PeerJ Computer Science ◽

10.7717/peerj-cs.739 ◽

2021 ◽

Vol 7 ◽

pp. e739

Author(s):

Ahmed Bahaa Farid ◽

Enas Mohamed Fathy ◽

Ahmed Sharaf Eldin ◽

Laila A. Abd-Elmegid

Keyword(s):

Neural Network ◽

Convolutional Neural Network ◽

Short Term Memory ◽

Source Code ◽

Defect Prediction ◽

Software Defect Prediction ◽

Short Term ◽

Term Memory ◽

Software Defect ◽

Long Short Term Memory

In recent years, the software industry has invested substantial effort to improve software quality in organizations. Applying proactive software defect prediction will help developers and white box testers to find the defects earlier, and this will reduce the time and effort. Traditional software defect prediction models concentrate on traditional features of source code including code complexity, lines of code, etc.
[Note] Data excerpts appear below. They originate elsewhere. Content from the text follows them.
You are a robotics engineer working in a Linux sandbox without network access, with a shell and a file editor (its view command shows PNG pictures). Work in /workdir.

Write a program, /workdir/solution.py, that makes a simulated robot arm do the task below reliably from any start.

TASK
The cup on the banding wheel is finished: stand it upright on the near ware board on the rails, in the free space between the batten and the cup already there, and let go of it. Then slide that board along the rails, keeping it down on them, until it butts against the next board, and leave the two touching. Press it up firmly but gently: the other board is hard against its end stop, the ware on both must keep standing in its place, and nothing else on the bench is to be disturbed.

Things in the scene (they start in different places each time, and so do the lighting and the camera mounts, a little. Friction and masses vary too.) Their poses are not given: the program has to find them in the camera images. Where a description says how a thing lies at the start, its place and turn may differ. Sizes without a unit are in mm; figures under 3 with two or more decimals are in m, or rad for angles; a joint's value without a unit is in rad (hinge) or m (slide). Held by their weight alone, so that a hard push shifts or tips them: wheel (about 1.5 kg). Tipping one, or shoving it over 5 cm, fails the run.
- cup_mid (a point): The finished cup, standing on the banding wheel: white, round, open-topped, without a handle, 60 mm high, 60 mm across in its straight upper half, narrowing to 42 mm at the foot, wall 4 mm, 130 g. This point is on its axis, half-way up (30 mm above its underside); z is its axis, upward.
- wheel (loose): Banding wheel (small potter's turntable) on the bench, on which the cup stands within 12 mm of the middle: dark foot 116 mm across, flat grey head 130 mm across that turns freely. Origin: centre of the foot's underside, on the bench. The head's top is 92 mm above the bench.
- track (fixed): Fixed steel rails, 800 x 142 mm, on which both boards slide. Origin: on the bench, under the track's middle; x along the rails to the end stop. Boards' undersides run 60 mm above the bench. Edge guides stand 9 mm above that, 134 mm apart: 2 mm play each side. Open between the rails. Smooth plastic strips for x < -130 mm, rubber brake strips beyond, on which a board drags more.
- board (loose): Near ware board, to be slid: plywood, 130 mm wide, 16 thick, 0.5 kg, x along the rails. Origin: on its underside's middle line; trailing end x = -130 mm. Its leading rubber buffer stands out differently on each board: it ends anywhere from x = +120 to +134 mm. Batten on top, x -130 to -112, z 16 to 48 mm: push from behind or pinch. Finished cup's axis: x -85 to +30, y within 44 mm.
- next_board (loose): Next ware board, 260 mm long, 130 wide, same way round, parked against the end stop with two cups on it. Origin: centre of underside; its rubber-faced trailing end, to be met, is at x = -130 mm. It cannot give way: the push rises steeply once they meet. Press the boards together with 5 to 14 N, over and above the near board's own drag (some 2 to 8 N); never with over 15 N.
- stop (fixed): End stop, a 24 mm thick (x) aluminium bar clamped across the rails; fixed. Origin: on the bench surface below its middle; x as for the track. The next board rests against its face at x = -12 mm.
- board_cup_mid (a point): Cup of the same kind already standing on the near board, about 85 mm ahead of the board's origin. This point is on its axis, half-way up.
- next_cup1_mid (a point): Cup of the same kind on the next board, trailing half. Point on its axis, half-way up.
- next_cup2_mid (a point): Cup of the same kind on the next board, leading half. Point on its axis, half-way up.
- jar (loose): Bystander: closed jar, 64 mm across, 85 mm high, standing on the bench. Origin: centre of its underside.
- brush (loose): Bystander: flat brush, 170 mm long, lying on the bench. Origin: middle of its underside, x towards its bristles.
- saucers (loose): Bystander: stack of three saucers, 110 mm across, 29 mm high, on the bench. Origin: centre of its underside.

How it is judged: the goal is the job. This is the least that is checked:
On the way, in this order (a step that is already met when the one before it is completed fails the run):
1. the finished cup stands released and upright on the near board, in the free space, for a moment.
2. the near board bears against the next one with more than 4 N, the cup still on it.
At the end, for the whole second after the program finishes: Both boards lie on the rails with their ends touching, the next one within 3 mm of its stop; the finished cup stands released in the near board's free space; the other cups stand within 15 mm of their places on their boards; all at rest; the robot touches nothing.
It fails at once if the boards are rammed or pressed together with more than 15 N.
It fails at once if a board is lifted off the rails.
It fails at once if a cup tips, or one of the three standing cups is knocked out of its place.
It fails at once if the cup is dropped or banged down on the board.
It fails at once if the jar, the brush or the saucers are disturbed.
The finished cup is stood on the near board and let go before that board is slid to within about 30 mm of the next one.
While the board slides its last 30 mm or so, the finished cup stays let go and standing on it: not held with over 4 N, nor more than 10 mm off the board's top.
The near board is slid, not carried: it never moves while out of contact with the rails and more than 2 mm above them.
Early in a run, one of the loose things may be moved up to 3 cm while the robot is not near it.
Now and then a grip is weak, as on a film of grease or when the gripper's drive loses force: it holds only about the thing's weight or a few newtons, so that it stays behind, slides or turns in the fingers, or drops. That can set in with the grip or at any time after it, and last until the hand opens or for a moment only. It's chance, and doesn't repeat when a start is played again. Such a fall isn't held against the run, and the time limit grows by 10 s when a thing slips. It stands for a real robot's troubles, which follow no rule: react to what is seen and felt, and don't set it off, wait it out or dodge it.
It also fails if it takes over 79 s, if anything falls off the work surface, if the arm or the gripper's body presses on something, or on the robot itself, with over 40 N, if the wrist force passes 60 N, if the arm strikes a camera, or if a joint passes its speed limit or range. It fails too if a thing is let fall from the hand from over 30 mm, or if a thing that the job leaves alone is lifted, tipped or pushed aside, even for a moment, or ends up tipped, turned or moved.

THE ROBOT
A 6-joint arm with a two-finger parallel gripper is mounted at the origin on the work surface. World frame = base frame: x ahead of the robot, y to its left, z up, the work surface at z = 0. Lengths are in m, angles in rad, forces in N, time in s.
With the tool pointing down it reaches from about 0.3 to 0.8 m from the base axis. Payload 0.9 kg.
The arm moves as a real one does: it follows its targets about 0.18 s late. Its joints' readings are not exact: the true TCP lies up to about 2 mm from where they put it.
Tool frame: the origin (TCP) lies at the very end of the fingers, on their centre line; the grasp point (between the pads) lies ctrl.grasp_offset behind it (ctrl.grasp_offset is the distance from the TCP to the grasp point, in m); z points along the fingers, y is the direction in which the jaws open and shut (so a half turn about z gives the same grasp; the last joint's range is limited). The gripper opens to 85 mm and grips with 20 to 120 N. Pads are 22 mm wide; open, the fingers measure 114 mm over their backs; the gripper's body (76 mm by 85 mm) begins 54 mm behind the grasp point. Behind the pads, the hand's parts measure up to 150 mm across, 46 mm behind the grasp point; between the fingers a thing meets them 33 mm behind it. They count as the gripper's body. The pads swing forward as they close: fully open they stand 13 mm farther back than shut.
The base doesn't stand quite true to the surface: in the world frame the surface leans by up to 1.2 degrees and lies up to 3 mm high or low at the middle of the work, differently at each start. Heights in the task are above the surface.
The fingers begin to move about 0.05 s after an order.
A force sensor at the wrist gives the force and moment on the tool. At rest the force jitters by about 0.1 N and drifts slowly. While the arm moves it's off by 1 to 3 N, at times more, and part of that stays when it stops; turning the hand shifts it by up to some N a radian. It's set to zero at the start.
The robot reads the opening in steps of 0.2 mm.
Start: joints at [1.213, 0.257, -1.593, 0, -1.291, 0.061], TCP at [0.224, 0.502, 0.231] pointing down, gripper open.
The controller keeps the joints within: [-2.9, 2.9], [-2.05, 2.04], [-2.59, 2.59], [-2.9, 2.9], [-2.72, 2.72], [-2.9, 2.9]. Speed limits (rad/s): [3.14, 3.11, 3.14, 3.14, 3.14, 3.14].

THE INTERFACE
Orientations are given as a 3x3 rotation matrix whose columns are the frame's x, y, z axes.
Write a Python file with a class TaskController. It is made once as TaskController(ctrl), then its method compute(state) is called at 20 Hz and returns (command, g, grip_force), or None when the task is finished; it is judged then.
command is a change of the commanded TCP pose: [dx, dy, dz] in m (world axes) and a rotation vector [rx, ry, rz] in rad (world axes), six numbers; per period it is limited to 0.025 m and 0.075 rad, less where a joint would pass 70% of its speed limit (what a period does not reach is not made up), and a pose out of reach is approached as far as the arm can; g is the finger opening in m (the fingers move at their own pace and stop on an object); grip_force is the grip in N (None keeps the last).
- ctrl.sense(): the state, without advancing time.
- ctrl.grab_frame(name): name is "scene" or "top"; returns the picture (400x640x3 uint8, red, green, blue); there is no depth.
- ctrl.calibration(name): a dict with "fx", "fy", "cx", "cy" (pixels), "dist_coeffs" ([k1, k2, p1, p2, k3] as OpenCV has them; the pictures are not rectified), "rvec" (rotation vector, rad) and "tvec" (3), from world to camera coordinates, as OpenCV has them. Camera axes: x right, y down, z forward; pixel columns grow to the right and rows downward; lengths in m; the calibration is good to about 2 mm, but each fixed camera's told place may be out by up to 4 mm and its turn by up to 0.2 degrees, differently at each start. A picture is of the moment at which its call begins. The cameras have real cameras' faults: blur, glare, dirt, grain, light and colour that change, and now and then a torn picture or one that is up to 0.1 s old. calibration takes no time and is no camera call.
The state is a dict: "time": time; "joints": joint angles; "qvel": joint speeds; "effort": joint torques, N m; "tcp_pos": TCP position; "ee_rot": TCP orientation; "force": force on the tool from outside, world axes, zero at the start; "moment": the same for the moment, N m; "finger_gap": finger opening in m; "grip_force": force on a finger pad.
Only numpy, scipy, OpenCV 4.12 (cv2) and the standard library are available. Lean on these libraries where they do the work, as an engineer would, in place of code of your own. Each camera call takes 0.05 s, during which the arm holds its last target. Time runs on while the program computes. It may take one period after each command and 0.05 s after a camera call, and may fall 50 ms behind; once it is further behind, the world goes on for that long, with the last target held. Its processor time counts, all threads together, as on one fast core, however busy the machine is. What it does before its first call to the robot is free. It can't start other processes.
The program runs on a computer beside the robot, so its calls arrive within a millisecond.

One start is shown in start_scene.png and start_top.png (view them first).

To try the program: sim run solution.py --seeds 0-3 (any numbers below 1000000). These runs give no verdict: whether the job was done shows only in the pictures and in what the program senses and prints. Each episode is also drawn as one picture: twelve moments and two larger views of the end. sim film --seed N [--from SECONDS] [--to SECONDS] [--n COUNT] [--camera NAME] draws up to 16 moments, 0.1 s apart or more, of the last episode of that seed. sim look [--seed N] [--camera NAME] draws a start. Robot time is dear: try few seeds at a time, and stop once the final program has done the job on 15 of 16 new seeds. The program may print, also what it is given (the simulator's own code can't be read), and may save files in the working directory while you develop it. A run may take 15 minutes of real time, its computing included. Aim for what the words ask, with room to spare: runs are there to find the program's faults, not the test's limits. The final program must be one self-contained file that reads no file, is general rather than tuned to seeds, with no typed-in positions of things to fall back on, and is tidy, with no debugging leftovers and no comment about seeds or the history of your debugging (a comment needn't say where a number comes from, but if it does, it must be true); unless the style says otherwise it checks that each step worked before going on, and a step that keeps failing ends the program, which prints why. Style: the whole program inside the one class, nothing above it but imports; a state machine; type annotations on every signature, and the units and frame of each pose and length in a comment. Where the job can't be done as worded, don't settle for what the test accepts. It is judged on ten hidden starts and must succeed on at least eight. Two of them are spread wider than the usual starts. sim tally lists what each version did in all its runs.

However, these features fail to extract the semantics of source code. In this research, we propose a hybrid model that is called CBIL. CBIL can predict the defective areas of source code. It extracts Abstract Syntax Tree (AST) tokens as vectors from source code. Mapping and word embedding turn integer vectors into dense vectors. Then, Convolutional Neural Network (CNN) extracts the semantics of AST tokens. After that, Bidirectional Long Short-Term Memory (Bi-LSTM) keeps key features and ignores other features in order to enhance the accuracy of software defect prediction. The proposed model CBIL is evaluated on a sample of seven open-source Java projects of the PROMISE dataset. CBIL is evaluated by applying the following evaluation metrics: F-measure and area under the curve (AUC). The results display that CBIL model improves the average of F-measure by 25% compared to CNN, as CNN accomplishes the top performance among the selected baseline models. In average of AUC, CBIL model improves AUC by 18% compared to Recurrent Neural Network (RNN), as RNN accomplishes the top performance among the selected baseline models used in the experiments.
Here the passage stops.